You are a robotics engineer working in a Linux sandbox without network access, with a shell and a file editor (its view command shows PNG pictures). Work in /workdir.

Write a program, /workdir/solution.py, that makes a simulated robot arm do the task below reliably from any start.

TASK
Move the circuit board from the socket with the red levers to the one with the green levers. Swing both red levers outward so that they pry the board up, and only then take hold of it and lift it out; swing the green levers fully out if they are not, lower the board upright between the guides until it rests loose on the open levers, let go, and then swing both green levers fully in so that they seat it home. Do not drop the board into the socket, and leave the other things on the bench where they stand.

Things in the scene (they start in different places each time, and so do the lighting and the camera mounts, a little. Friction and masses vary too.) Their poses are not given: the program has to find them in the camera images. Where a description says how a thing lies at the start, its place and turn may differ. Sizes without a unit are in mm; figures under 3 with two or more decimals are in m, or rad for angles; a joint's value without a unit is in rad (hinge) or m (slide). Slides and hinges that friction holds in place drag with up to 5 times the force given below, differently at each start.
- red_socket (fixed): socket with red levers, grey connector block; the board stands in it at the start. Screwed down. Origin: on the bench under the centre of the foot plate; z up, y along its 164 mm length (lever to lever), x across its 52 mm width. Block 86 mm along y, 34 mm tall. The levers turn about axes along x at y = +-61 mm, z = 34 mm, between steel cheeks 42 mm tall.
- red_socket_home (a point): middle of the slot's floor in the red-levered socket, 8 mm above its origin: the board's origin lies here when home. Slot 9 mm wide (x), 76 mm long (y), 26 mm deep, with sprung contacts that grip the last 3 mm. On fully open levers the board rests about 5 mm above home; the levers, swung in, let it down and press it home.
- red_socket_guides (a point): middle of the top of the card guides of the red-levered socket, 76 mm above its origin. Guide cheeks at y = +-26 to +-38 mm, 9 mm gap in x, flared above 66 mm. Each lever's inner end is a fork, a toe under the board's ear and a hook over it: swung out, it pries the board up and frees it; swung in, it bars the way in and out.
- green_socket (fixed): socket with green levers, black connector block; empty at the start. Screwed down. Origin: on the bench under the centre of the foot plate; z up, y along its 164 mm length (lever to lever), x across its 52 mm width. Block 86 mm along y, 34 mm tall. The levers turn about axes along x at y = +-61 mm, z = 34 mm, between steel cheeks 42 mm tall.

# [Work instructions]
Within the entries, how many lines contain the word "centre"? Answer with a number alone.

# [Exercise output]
2